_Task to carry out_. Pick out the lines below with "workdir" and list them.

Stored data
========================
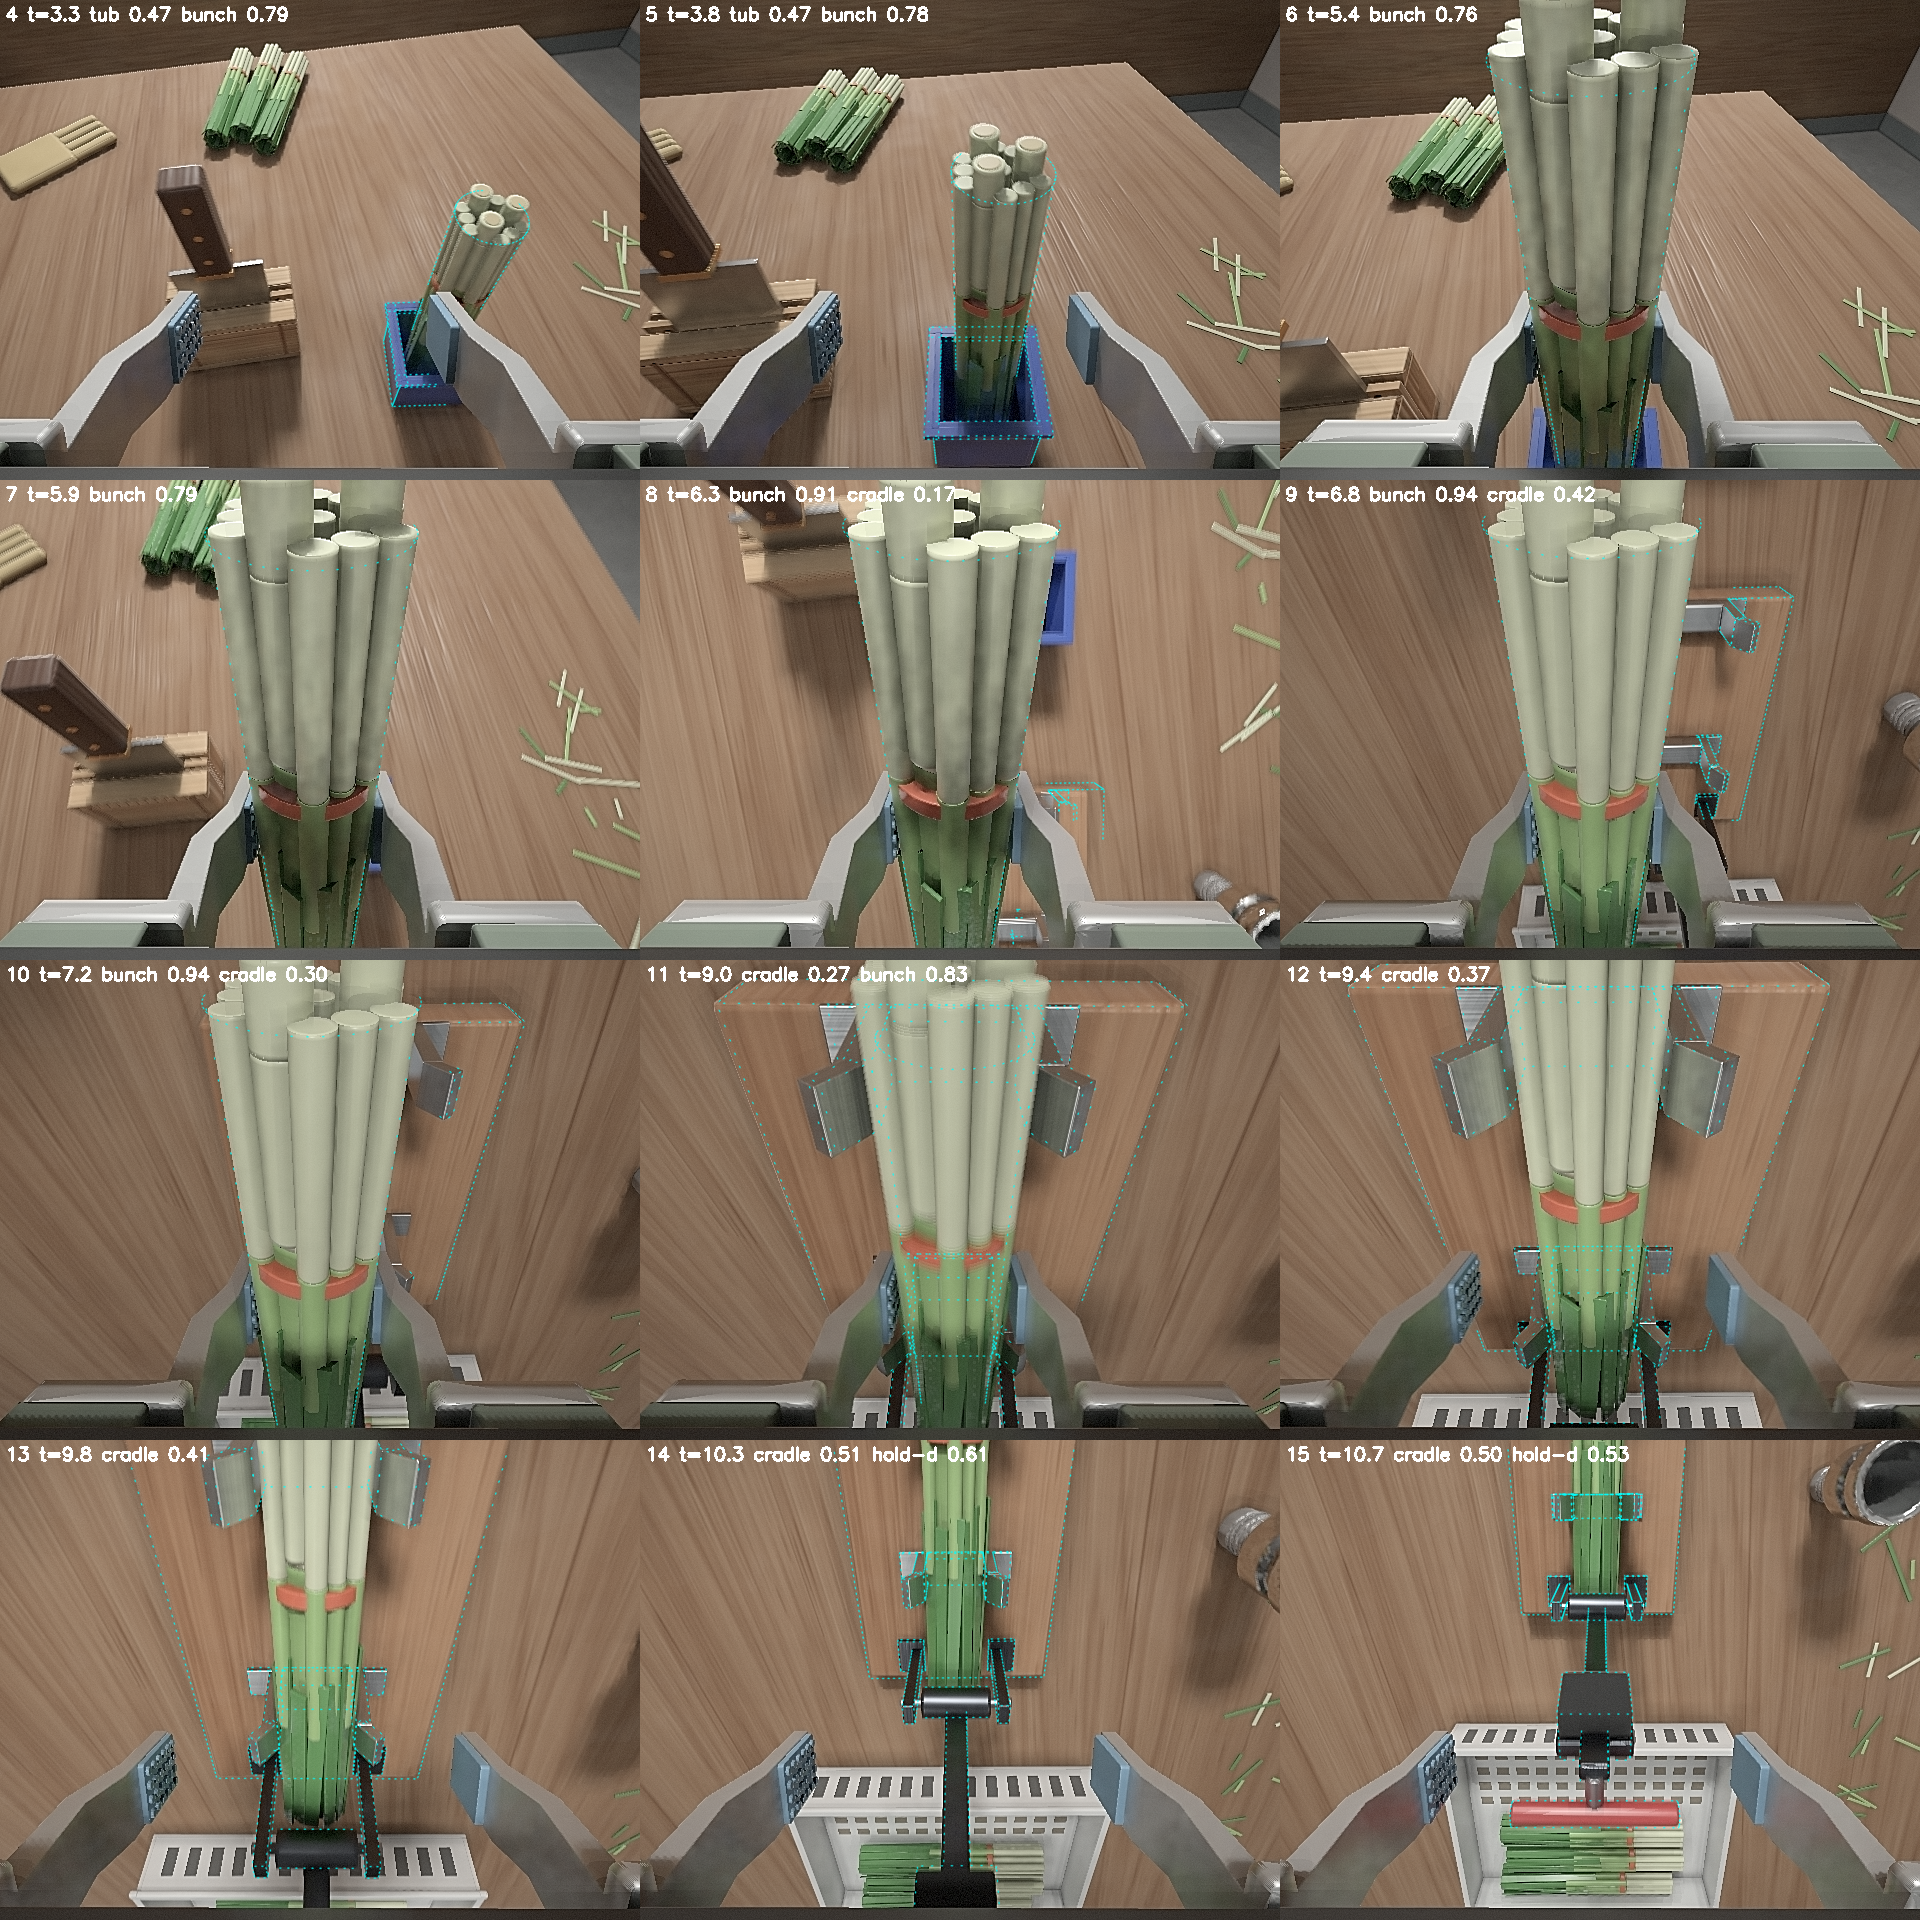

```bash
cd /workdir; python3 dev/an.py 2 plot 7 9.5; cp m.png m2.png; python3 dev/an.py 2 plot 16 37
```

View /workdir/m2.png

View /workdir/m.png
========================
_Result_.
cd /workdir; python3 dev/an.py 2 plot 7 9.5; cp m.png m2.png; python3 dev/an.py 2 plot 16 37
View /workdir/m2.png
View /workdir/m.png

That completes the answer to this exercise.